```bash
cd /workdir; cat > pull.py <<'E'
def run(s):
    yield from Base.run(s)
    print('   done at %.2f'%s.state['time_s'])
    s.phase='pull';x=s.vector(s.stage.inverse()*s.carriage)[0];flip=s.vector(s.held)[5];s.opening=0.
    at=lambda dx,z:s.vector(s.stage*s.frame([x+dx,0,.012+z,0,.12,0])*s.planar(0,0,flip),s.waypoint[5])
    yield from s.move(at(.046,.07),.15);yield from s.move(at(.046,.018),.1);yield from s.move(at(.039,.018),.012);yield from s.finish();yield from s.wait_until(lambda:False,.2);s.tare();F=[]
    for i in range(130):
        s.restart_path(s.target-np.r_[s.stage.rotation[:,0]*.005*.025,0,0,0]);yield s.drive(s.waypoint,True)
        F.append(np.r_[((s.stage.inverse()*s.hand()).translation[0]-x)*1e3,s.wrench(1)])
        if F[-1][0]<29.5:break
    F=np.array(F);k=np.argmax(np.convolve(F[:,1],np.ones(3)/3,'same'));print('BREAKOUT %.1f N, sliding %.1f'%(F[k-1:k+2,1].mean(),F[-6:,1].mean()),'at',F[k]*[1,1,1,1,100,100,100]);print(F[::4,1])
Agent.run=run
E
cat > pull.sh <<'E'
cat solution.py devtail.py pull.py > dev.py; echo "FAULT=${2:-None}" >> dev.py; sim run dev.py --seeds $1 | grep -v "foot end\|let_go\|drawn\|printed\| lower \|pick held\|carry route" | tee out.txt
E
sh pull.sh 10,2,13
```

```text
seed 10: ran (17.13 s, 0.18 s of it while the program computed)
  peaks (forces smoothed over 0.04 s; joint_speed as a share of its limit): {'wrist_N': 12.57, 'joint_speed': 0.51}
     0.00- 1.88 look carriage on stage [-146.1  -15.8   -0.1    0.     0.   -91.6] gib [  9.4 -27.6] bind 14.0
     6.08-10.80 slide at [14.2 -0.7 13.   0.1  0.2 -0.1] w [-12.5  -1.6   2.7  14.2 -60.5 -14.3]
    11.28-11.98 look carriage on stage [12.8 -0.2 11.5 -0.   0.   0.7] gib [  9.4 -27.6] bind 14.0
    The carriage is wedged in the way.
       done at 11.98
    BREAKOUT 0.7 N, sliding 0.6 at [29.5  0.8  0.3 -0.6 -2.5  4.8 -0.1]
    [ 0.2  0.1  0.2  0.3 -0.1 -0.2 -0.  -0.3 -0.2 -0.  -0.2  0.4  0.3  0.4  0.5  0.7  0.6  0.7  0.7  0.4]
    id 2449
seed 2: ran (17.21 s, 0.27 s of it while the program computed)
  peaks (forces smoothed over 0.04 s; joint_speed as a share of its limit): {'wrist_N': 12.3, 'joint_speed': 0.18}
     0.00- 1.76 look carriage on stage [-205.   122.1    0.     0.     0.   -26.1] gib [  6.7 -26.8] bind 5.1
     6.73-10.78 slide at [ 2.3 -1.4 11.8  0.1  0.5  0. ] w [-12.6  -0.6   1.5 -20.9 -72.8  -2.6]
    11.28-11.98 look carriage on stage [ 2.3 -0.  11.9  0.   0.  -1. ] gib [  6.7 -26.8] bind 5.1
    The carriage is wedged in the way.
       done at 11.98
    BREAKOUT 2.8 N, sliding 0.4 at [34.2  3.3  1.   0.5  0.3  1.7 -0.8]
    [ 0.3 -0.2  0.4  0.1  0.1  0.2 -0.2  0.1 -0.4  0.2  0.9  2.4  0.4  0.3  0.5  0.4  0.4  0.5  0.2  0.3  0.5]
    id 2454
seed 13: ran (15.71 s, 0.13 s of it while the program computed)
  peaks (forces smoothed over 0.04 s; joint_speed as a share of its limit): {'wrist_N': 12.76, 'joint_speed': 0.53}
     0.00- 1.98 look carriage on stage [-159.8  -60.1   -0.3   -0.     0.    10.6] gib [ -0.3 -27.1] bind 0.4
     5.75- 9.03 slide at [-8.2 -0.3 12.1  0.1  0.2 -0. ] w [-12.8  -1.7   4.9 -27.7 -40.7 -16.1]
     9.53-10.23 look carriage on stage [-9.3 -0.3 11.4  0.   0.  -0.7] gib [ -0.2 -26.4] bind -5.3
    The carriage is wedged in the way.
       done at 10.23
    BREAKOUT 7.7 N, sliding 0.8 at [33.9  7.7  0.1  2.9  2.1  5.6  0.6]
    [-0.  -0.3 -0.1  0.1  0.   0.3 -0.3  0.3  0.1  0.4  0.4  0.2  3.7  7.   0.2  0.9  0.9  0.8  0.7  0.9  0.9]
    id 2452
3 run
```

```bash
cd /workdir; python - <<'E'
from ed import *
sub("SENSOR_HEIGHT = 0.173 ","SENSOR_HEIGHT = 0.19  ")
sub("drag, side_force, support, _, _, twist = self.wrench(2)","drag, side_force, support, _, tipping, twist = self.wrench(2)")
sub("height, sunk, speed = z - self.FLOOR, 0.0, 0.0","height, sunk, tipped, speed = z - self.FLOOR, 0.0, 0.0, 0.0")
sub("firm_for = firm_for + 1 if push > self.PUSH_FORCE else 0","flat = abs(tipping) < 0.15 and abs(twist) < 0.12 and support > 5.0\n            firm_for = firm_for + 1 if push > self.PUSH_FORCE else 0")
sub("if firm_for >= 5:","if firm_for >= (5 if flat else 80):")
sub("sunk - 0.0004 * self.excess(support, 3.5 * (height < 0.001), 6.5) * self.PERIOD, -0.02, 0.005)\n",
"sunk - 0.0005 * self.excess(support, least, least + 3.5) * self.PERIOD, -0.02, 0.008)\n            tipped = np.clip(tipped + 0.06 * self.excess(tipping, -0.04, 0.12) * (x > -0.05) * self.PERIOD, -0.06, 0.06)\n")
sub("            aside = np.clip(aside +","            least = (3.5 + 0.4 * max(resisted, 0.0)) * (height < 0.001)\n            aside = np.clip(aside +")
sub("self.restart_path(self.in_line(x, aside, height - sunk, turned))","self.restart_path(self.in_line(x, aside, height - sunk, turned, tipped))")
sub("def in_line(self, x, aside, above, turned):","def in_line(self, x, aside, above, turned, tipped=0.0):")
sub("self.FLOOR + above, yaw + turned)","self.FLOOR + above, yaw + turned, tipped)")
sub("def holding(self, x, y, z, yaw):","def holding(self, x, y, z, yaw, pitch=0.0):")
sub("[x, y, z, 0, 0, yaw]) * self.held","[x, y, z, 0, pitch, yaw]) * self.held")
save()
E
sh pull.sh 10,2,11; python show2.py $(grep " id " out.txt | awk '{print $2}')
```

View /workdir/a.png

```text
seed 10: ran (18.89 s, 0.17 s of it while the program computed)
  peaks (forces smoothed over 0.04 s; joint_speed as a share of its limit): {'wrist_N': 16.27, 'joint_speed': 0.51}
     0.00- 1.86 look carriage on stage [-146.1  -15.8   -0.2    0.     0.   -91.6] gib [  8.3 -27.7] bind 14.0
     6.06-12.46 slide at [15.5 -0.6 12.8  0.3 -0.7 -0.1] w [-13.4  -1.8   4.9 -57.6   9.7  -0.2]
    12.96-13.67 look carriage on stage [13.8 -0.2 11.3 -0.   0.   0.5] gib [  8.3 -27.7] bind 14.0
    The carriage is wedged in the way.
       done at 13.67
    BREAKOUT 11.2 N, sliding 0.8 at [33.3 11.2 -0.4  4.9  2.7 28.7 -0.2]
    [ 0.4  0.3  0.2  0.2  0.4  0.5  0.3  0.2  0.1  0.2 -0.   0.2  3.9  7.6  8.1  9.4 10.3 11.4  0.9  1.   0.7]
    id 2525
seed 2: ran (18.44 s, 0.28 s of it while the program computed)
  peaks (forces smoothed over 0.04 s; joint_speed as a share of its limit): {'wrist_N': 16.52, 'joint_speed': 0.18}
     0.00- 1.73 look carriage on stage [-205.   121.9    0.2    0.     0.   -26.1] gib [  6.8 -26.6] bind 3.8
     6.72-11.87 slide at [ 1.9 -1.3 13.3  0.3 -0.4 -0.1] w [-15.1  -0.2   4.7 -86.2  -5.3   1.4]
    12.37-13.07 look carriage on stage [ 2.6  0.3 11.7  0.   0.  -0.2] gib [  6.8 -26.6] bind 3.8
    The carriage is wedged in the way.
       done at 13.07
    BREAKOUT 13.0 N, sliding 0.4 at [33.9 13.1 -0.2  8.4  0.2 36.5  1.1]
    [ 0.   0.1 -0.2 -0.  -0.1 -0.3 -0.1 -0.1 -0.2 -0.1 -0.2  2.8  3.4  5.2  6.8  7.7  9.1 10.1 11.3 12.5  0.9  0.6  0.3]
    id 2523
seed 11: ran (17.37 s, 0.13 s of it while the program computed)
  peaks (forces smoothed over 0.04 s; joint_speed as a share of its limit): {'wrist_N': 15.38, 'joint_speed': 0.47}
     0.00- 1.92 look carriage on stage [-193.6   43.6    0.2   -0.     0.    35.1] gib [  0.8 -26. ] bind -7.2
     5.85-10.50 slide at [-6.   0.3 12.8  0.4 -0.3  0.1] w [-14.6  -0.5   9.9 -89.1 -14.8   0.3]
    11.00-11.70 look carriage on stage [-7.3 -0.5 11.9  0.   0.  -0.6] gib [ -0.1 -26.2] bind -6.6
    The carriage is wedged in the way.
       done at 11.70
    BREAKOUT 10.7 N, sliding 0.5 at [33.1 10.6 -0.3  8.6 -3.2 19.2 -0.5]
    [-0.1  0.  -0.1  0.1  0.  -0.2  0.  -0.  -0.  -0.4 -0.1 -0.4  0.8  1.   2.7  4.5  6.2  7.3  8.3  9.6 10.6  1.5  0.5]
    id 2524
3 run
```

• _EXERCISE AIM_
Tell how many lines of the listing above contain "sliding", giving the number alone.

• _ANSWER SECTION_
7